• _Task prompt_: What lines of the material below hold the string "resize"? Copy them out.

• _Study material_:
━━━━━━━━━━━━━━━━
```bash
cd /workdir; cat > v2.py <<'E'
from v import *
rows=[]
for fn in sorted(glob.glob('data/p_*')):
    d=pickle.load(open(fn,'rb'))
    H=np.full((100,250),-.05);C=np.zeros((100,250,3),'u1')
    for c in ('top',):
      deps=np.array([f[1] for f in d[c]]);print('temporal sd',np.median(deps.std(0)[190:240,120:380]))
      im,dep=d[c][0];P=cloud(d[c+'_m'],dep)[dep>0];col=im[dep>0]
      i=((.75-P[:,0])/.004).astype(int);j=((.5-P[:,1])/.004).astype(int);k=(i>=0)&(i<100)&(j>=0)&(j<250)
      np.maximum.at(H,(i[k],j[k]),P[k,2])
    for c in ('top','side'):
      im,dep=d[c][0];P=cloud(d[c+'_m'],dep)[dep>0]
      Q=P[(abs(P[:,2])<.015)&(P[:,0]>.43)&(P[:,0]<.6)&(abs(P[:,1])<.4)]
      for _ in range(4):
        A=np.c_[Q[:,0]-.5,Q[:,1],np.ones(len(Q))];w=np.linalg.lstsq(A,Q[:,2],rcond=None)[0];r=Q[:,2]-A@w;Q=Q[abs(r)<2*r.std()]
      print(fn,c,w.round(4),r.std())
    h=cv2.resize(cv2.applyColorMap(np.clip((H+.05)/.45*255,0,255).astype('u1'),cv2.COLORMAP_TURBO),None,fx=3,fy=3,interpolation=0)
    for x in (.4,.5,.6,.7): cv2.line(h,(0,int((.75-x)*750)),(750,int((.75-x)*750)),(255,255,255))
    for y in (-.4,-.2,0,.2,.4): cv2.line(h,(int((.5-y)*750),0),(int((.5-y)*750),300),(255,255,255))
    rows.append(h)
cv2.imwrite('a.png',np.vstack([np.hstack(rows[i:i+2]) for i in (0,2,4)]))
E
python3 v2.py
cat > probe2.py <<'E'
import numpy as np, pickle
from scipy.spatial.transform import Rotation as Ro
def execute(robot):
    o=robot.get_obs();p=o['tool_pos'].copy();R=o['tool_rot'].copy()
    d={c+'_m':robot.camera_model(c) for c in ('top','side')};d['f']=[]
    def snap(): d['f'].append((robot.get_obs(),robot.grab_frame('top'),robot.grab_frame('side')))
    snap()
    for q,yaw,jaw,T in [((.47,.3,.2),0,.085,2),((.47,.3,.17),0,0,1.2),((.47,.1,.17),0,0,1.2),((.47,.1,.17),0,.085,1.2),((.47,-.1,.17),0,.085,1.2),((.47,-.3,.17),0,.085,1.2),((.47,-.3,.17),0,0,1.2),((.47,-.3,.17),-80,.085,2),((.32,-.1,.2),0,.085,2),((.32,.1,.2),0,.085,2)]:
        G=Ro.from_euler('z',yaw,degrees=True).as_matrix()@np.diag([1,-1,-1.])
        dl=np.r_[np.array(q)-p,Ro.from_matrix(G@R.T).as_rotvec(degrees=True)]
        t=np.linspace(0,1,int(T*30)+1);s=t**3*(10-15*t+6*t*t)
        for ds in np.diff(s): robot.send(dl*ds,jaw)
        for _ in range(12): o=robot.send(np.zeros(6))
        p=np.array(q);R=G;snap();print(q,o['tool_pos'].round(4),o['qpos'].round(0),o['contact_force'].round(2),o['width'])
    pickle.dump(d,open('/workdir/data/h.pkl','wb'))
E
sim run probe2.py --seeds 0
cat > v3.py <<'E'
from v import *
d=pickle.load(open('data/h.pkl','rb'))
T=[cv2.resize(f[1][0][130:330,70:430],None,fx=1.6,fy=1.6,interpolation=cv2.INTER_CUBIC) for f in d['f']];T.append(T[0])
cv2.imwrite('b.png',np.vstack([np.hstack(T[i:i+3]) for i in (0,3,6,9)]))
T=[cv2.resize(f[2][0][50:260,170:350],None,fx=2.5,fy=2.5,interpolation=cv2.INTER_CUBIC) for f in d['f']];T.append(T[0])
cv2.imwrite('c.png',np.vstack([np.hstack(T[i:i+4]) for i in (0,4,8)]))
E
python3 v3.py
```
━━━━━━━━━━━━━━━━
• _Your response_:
    h=cv2.resize(cv2.applyColorMap(np.clip((H+.05)/.45*255,0,255).astype('u1'),cv2.COLORMAP_TURBO),None,fx=3,fy=3,interpolation=0)
T=[cv2.resize(f[1][0][130:330,70:430],None,fx=1.6,fy=1.6,interpolation=cv2.INTER_CUBIC) for f in d['f']];T.append(T[0])
T=[cv2.resize(f[2][0][50:260,170:350],None,fx=2.5,fy=2.5,interpolation=cv2.INTER_CUBIC) for f in d['f']];T.append(T[0])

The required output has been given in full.